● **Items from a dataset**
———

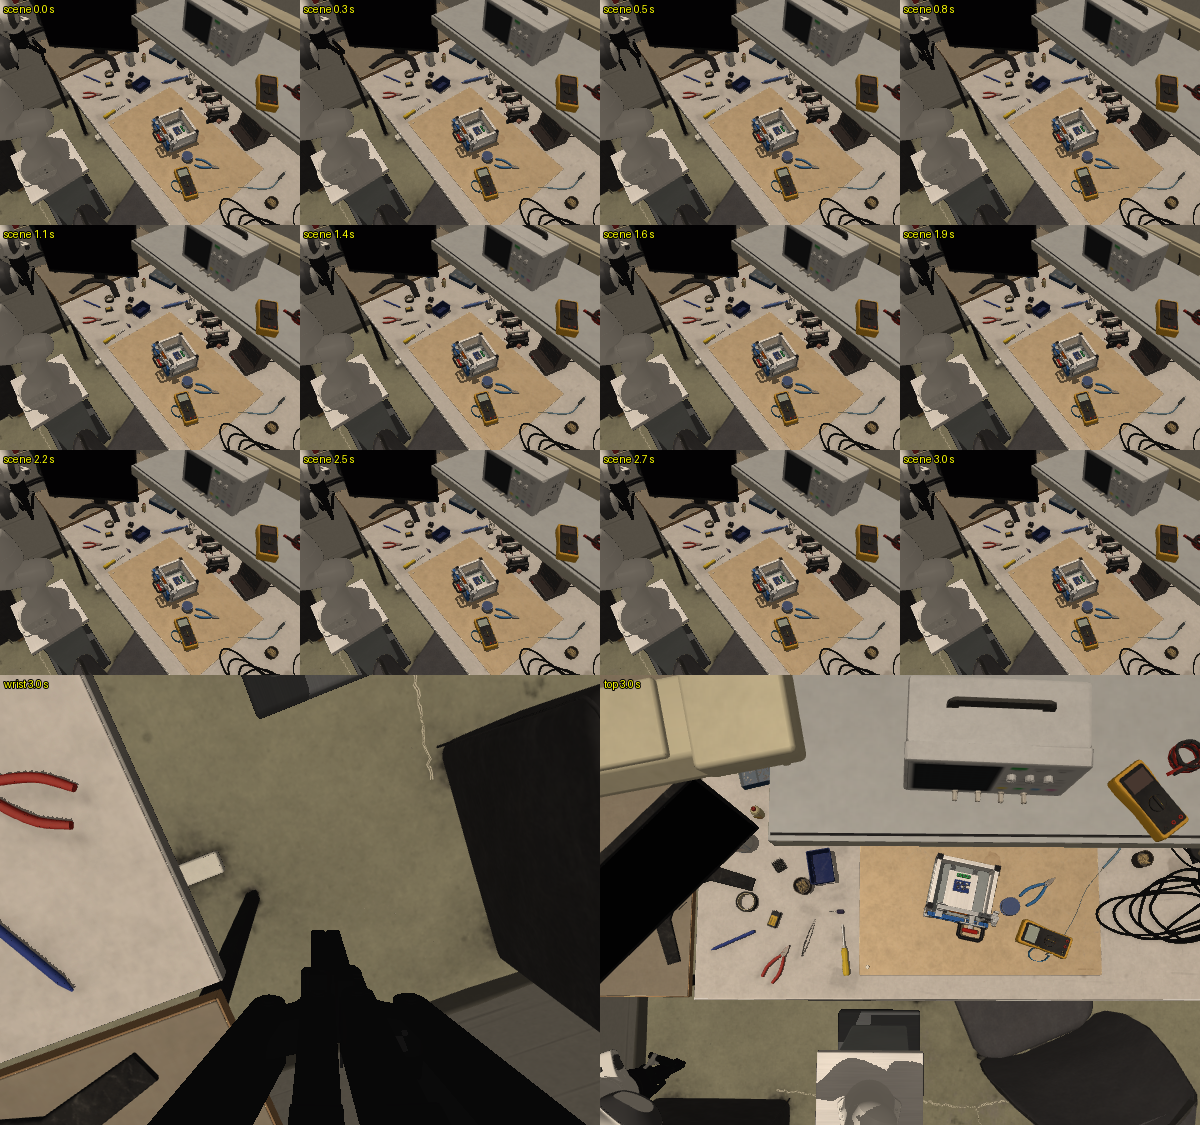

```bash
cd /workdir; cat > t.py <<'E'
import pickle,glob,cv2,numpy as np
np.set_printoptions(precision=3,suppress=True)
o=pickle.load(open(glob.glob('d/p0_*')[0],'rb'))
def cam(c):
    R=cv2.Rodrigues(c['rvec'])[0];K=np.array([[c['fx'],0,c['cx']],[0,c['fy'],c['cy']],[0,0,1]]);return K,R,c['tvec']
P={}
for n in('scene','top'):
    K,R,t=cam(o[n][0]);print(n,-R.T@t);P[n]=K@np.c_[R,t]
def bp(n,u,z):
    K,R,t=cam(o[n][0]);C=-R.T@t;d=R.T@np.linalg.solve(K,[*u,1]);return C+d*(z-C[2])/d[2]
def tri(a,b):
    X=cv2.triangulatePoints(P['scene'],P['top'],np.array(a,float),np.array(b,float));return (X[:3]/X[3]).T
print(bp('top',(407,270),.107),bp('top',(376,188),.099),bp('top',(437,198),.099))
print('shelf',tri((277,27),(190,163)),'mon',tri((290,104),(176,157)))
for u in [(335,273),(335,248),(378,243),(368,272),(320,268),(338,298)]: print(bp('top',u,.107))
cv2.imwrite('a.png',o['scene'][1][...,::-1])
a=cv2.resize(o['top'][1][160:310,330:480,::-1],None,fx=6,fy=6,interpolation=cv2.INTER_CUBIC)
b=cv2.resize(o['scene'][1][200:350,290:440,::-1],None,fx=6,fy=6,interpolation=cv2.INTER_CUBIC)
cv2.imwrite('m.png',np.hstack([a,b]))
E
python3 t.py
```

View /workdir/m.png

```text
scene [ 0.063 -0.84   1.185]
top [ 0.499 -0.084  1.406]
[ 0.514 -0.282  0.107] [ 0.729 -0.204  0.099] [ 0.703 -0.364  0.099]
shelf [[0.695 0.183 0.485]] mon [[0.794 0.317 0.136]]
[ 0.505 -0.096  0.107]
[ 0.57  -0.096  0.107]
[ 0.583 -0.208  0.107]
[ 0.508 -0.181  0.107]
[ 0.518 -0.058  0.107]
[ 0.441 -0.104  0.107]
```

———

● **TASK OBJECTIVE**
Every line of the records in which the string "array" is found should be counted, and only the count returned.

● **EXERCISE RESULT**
2